A Public Health Guide to Ending the Opioid Epidemic, by Jay C. Butler and Michael R. Fraser, editors. 2019, 365 pp. New York, NY: APHA Press and Oxford University Press. $39.95.
In their new book, A Public Health Guide to Ending the Opioid Epidemic, Butler and Fraser have succeeded in providing a very much-needed contribution to all those interested in sound practical approaches to a raging health crisis causing more than 300 000 deaths of Americans since 2000. Drug overdose has become the leading cause of death in the United States for those younger than 50 years. The value of this text is derived from the experience and orientation of the editors who are public health practitioners who have grappled with the problem firsthand and strive to offer examples illustrating practical approaches that have worked. Jay Butler is the former state health official of Alaska. Michael Fraser is executive director of the Association of State and Territorial Health Officials. He writes of becoming aware of the opioid crisis after becoming familiar with the neonatal abstinence syndrome when he was chief executive officer of the Association of Maternal and Child Health Programs.
As former chair of the APHA Press Board, I learned that developing a book, with a range of contributing experienced authors in this field, is a formidable challenge. This is a fast-evolving subject, making capture of guidance in a book at a single point of time difficult, with potential contributors fearing that their advice will be out-of-date shortly after the ink dries on the page. And those best positioned to contribute are working so hard in the prevention and treatment of the epidemic that they are reluctant to spend time writing about it. Indeed, the authors in this book are personally or professionally engaged in responding to this crisis in a variety of governmental and community settings. And as the editors point out, they were willing to commit their guidance to writing outside of working hours.
This book does focus on public health factors that are key to making progress and provides actual examples of primary, secondary, and tertiary prevention. These include surveillance, health promotion, building community resilience, and mitigating the root causes of addiction.

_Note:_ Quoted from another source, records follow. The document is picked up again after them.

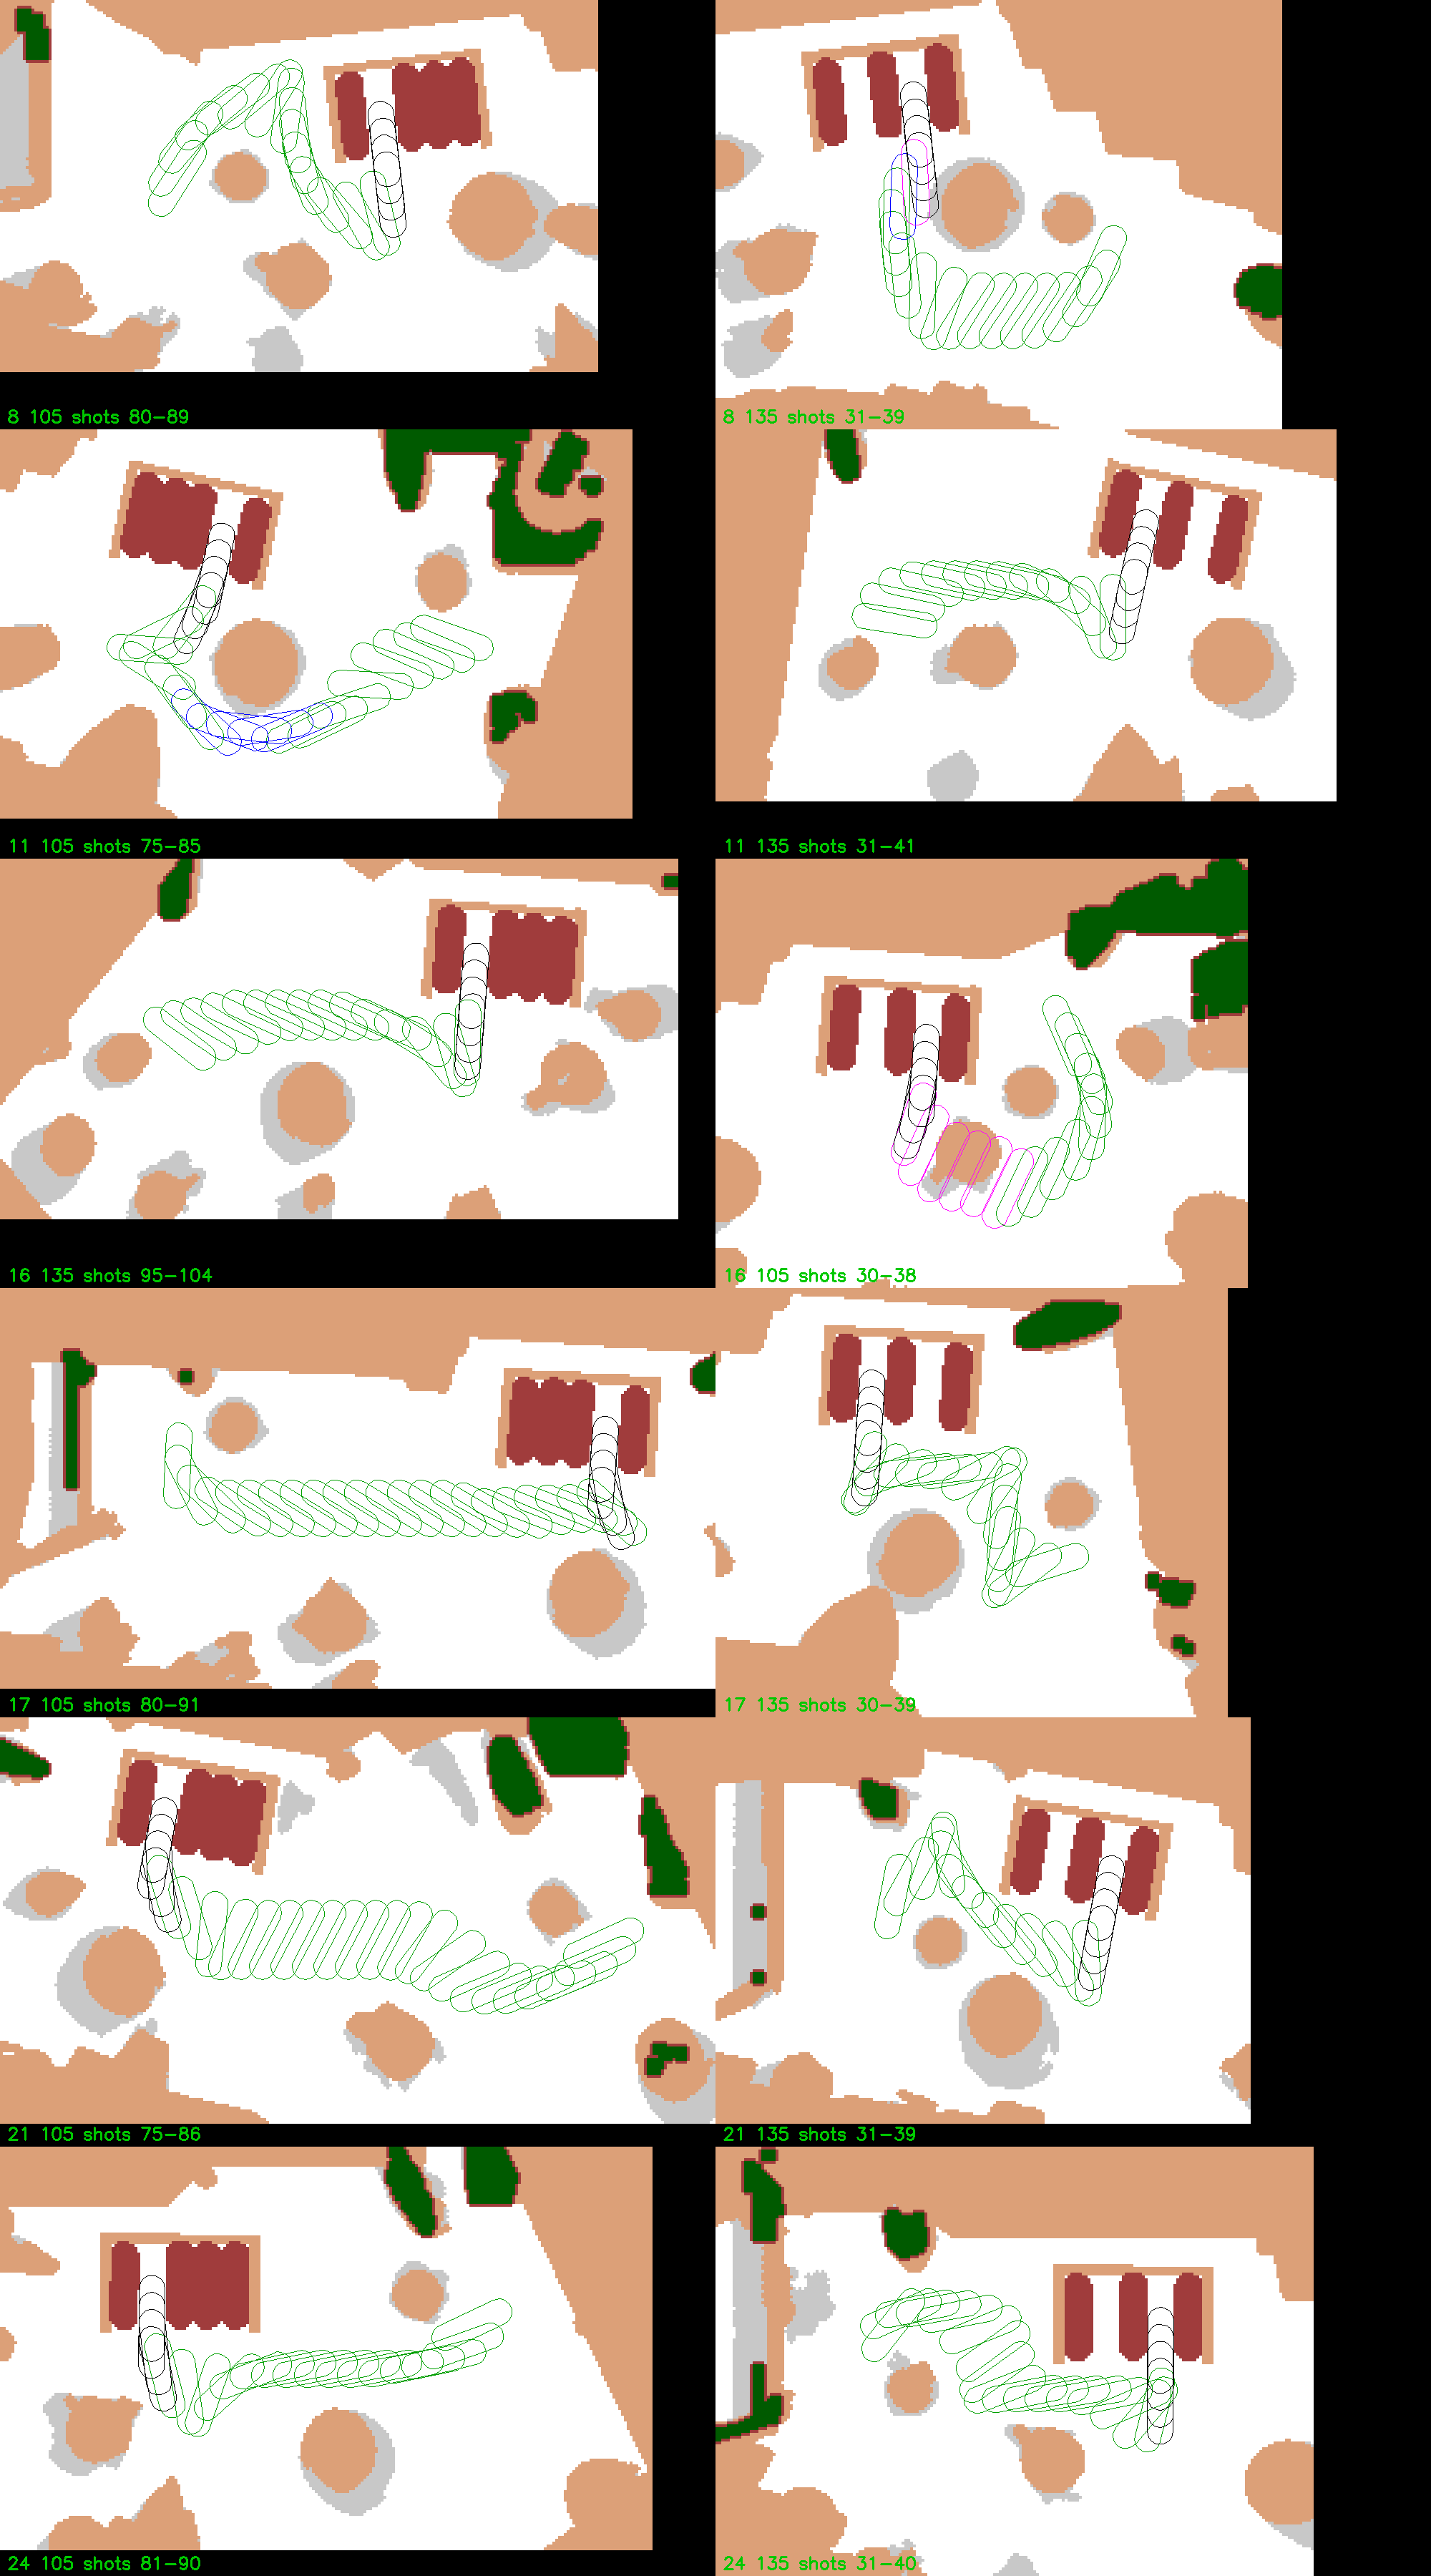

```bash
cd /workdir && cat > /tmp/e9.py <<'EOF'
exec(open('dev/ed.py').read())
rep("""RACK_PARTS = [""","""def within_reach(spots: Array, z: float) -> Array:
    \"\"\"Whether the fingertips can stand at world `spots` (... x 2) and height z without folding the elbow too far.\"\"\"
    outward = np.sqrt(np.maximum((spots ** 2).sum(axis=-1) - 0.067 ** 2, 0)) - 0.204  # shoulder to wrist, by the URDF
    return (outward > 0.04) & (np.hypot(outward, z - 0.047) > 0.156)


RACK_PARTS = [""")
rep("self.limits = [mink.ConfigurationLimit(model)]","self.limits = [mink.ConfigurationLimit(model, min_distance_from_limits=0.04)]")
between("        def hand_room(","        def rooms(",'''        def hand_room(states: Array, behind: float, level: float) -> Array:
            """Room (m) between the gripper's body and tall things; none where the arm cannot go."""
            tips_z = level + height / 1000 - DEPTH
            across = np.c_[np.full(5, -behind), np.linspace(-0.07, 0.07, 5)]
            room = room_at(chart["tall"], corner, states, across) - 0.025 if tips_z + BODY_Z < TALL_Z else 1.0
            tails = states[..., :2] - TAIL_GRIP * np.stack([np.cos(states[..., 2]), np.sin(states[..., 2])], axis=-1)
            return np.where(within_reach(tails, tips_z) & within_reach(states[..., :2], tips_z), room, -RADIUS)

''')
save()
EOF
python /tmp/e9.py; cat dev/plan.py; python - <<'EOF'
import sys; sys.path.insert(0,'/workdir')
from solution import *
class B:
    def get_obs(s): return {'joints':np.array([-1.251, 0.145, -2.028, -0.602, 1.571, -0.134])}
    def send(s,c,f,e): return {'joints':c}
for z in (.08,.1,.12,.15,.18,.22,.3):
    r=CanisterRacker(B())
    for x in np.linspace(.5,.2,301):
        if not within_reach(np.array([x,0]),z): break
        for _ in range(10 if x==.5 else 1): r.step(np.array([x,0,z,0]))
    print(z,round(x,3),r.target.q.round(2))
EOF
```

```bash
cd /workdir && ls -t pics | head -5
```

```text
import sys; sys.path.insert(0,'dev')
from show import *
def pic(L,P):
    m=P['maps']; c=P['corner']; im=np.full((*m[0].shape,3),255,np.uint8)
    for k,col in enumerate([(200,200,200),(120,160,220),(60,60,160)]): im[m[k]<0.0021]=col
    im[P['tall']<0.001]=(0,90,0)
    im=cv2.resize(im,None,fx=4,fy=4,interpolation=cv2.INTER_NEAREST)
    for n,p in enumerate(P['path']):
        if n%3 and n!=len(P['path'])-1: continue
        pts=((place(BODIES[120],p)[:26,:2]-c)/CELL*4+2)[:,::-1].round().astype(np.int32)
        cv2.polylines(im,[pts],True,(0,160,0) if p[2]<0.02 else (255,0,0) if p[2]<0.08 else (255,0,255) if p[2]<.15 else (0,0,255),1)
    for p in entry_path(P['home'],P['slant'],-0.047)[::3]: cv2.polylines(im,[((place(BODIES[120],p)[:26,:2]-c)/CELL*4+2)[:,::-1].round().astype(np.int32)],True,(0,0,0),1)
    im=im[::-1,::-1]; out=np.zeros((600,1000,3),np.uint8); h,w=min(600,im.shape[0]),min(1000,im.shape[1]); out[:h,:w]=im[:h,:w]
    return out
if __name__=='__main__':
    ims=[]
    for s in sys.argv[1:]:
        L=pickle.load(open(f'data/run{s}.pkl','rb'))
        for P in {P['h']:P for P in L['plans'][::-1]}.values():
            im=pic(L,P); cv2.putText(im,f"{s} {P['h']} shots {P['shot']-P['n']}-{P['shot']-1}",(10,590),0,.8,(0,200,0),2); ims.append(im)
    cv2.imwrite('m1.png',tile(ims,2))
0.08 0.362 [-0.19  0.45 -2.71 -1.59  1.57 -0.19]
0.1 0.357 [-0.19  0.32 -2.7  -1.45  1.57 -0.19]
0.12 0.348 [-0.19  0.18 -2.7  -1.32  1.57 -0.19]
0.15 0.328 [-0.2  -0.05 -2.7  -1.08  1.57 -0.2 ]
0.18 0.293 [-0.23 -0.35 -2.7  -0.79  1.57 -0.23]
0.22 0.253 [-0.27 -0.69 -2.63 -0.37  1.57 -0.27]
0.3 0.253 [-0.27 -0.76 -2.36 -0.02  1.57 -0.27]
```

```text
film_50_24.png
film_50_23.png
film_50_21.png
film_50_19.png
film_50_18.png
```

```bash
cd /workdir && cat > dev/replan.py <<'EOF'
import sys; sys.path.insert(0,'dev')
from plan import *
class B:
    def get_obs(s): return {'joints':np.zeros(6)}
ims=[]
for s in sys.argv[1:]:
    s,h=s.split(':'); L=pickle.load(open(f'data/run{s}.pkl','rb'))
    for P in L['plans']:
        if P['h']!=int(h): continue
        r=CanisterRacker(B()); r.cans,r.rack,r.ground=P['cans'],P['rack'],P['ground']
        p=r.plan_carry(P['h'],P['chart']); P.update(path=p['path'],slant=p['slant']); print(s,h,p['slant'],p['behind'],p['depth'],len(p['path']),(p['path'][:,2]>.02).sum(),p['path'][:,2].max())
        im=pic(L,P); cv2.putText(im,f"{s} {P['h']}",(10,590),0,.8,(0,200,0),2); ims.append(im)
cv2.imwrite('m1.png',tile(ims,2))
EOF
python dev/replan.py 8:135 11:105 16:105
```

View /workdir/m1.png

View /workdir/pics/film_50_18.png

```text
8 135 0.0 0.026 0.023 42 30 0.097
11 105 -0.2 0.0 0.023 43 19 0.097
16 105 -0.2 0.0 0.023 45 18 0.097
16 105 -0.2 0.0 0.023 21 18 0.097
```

The work is divided into 3 parts. Part 1 provides the public health perspective on the crisis, offering information for public health practitioners as they develop programs to respond to the opioid problem. This includes chapters on the emergence of the epidemic, approaches to preventing substance abuse and addiction, and stigma associated with addiction. Part 2 outlines public health and other health care partners including payers working together to address the epidemic. This section focuses on clinical practice and partnerships with public health. Chapters include nonopioid alternatives for pain, role of the community pharmacy, screening and brief intervention, and Vermont's Hub and Spoke System. Part 3 is concerned with systems-level approaches and primary prevention. Several chapters in this section describe "upstream" approaches to prevention.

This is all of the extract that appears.